黄色と赤の髪色で、派手な炎柄の羽織を着ていたからどんな人なのかもわかっている。
そういえば、朝緋さんは煉獄さんの継子と言っていたな。
俺達の機能回復訓練や修行に付き合ってくれた優しくて面白いけれど、同時に厳しい人。きちんと言えなかったからあの時のお礼を言いたいけれど、煉獄さんと一緒にここに来ているのだろうか。
どちらにせよきっと、煉獄さんはこの先の車両だ。
がらり、次の車両への引き戸を開ける。
「うまい!!」
耳のいい善逸が失神しそうになる程の声が響いた。大声すぎて正直、俺もびっくりして固まってしまった。
「うまい!うまい!うまい!うまい!!」
周りの乗客も、その声の大きさにその人を見ている。
うまいと声を発している人こそ、煉獄さんだった。声をかけるも無視。いや、お弁当と真摯に向き合っているだけなのか……?
「あの……煉獄さん……?」
「うまい!!!!」
「それはすごくわかりました……」
最終的に『うまい!』で返された。
そんなに美味しいんだ、このお弁当……。
「うん、ほんとに美味しー。お口の中が甘くて冷たくて……ここが天国か!」
ほわほわ〜と花を散らすように幸せそうな顔をした朝緋さんが、煉獄さんの隣にいた。匙を口に含んで、こちらも完全に自分の世界に浸っている。食べているのは氷菓子?列車の中でか?
「朝緋さん」
「あ、炭治郎達か。来たのね〜。食べる?」
あれ?まるで俺達が来る事をわかっていたかのようだ。朝緋さん、全く驚いていない。煉獄さんはお弁当に夢中なだけのようだけど。
「あむっ」
「あ」
差し出された匙を断る前に、煉獄さんがばくりと口に含んで食べた。
「なんで師範が食べるのさ。口の中でお肉とアイスが混ざるよ?」
「混ざった!だが美味い!!」
「え、まじで?」
「まじでも何でもいいが、君は俺以外の人に同じ匙を使わせるのか。あーんするのか」
「う……すみません」
うわ、煉獄さんから焦げ付く匂いがしている。善逸によると、これは嫉妬の感情だそうだ。なるほど、煉獄さんは朝緋さんが好きなんだなあ。
挨拶と自己紹介をして同じ席につかせてもらった。
煉獄さんが食べていたものと同じお弁当ももらえた。確かに美味しいけど、来るのがわかっていたかのように三つだけ残してあったのはどういう事なのだろう。

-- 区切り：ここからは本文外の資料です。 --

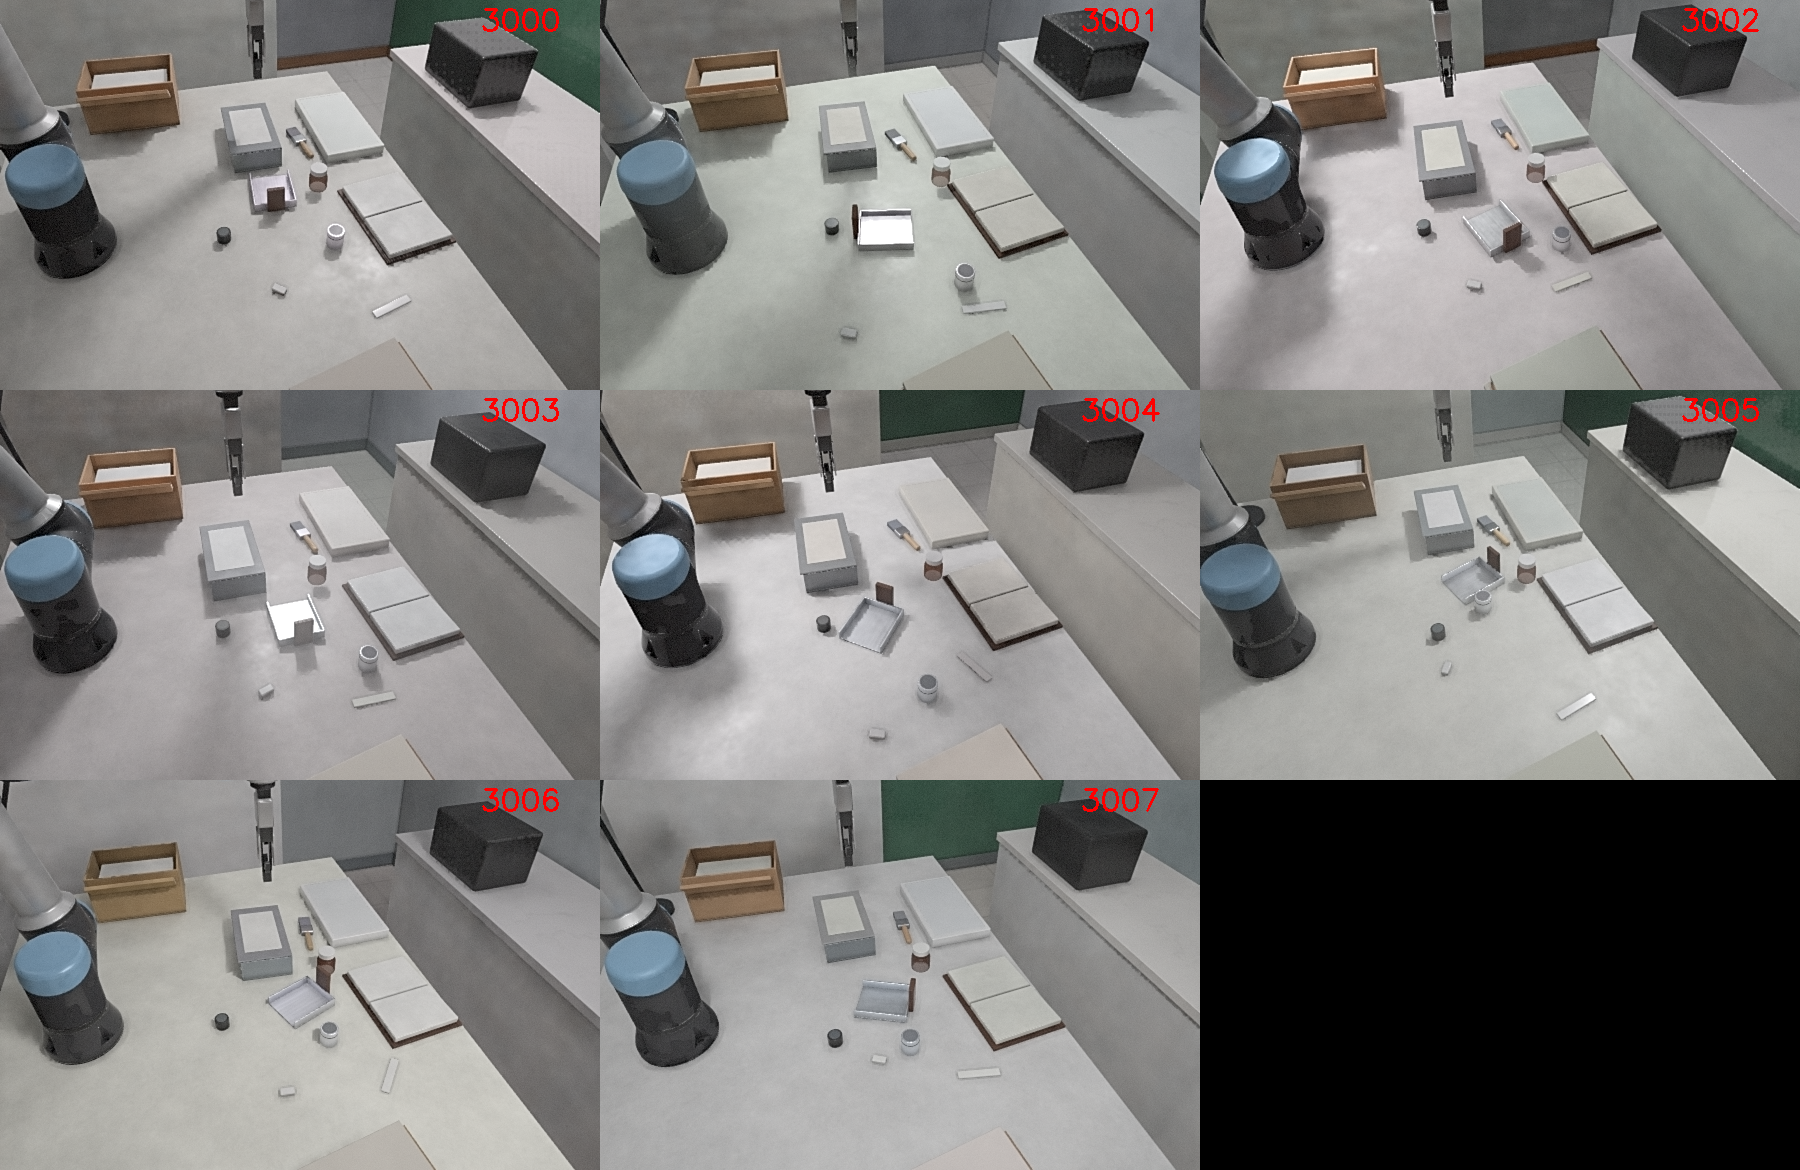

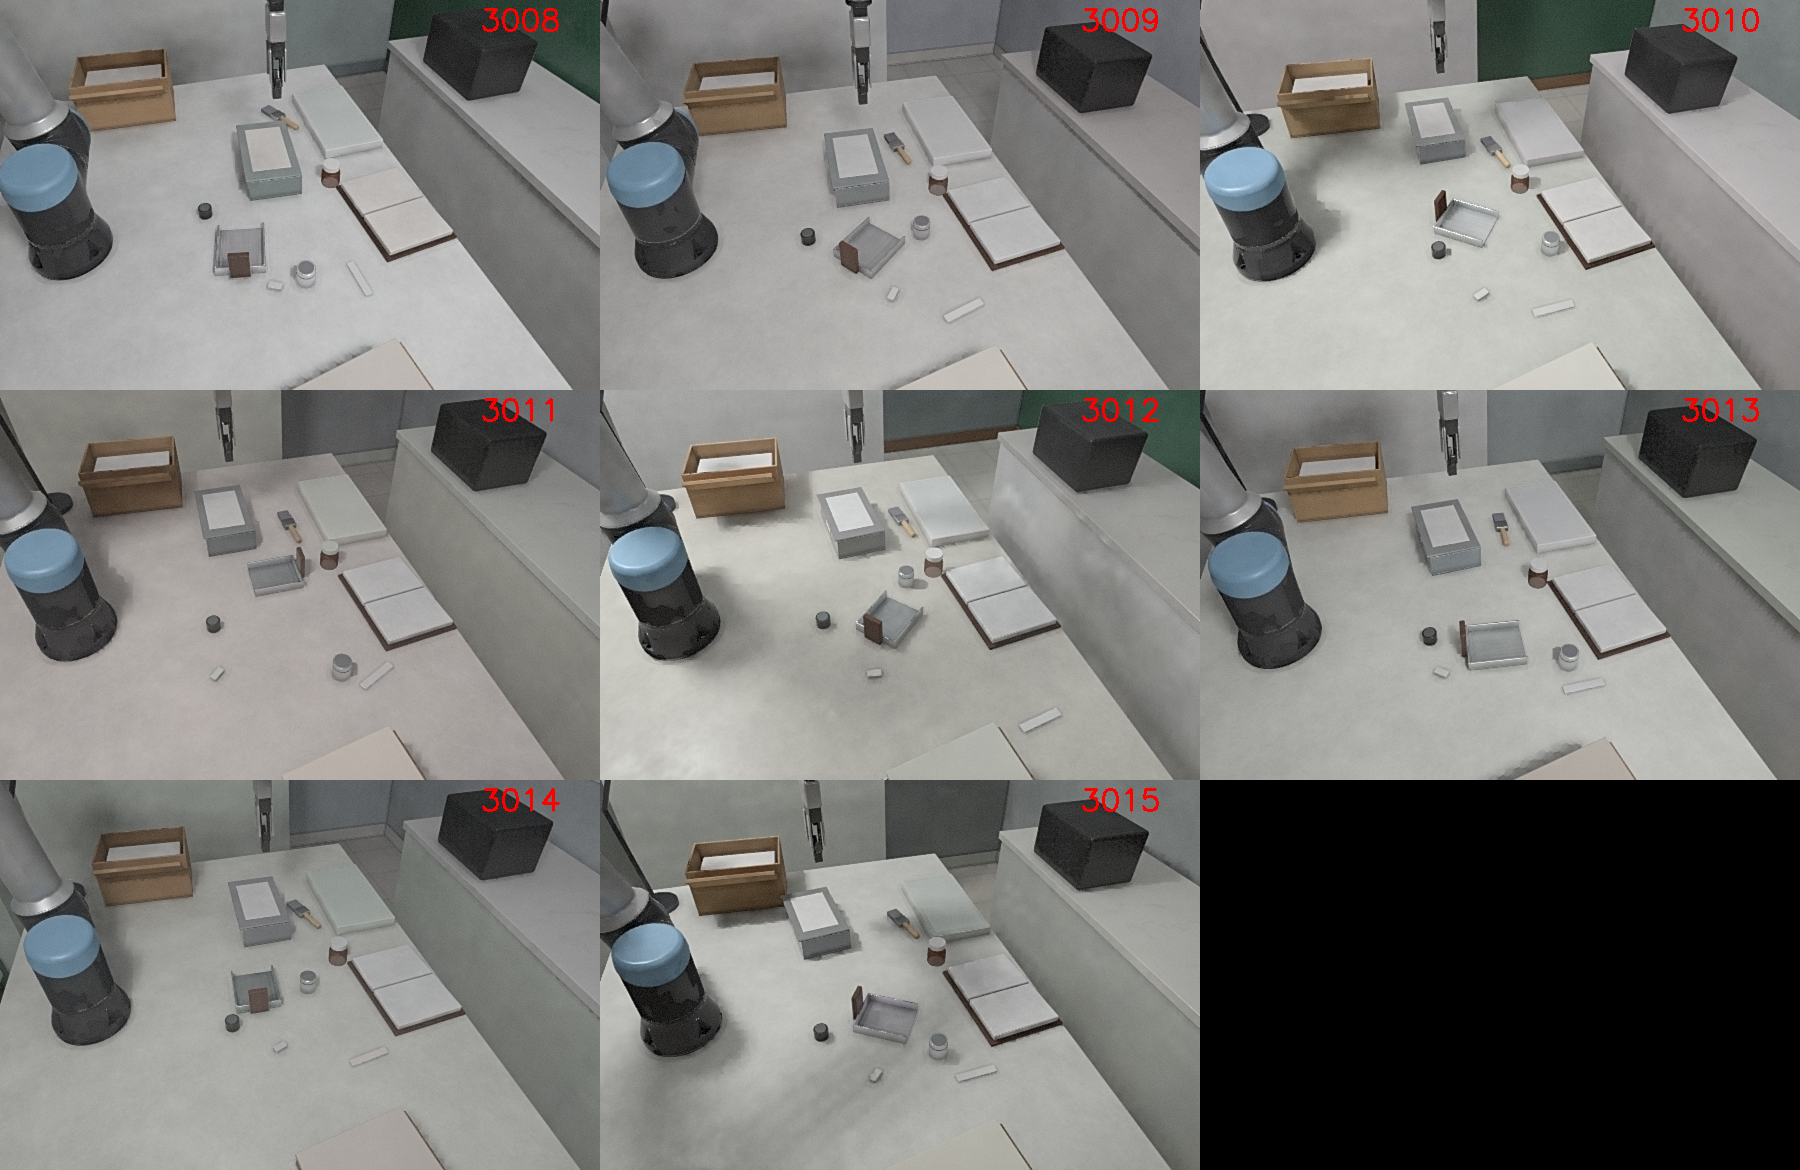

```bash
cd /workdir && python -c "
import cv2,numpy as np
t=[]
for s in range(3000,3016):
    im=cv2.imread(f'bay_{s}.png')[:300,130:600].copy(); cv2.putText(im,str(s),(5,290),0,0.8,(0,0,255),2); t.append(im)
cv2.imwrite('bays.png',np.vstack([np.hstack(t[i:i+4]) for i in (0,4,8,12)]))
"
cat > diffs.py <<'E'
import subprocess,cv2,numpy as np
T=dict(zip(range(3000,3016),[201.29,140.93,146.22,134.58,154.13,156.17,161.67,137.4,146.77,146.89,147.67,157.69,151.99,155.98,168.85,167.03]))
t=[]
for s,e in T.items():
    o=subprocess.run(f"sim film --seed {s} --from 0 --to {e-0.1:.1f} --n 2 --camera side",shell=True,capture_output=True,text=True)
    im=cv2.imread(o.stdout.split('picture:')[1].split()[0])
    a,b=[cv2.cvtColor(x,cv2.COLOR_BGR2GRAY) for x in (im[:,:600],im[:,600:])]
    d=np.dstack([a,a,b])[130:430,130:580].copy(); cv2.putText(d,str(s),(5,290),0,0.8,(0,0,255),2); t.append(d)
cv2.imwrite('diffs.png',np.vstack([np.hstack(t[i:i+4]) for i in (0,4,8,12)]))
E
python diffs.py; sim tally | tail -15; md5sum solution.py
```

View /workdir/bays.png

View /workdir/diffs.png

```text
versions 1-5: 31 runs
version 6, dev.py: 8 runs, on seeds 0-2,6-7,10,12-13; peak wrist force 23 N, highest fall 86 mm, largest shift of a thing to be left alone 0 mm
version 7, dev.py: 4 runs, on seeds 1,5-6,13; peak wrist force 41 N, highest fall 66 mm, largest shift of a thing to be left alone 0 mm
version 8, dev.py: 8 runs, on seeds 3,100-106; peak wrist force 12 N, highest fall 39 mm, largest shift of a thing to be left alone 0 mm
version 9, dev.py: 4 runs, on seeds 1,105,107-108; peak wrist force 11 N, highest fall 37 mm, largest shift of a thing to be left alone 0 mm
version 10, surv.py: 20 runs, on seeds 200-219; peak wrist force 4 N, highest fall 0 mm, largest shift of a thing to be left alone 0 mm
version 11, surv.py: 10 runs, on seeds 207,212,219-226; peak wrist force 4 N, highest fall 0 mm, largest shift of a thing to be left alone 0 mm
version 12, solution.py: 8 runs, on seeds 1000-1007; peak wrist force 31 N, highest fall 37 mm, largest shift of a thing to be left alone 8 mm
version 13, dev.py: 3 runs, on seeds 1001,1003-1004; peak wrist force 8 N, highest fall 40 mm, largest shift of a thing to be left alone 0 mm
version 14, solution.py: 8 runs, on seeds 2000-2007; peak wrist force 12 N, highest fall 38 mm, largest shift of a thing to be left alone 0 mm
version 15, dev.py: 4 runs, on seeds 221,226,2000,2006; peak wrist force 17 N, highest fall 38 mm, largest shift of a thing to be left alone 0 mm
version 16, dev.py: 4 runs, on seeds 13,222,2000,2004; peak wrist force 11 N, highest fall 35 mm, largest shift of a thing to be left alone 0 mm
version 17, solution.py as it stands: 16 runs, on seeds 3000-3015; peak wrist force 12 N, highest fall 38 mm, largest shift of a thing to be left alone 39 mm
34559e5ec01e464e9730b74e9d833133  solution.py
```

「回復訓練ではありがとうございました。朝緋さんが何度も教えに来てくださったおかげもあり、全員常中も出来るようになりましたし、俺はヒノカミ神楽も少しは使えるようになりました。水の呼吸との切り替えはまだまだ上手く出来ていませんが……」
早く、複数の呼吸を使えるようにならなくては。強くならないと……。この人の教えてくれたことに。期待にも応えたい。
「私は綺麗なヒノカミ神楽の一部がみられて嬉しかったし、少しでも成長出来たのなら何より」
朝緋さんが頭に手を置いて撫でてくれた。俺は少しばかり、難しい顔をしていたようだ。
「俺は技にキレが増したぜ!ありがとなまだら!」
「あはは、ならよかった。私はまだらじゃなくて朝緋だけどね」
「……俺は何にも変わってないよ」
「常中ができるようになったならいいじゃん。それに速さは増してると思うし、善逸が強くなるのはこれからでしょ。そんなに自分を卑下しないの」
励まされた事で善逸が明るい顔になっている。面倒見のいいお姉さんだなあ。俺に姉がいたら、こんな感じなのかな。
「ほう。朝緋はそんなことまでしていたのだな。その他に一人で列車の鬼を調査したり任務に出たりとお疲れ様だ。いやしかし、少年達と……男と……」
「悋 気 禁 止」
「む……」
むぎゅ。嫉妬したらしい煉獄さんが朝緋さんに頬を摘まれている。柱になんと恐れ多い……!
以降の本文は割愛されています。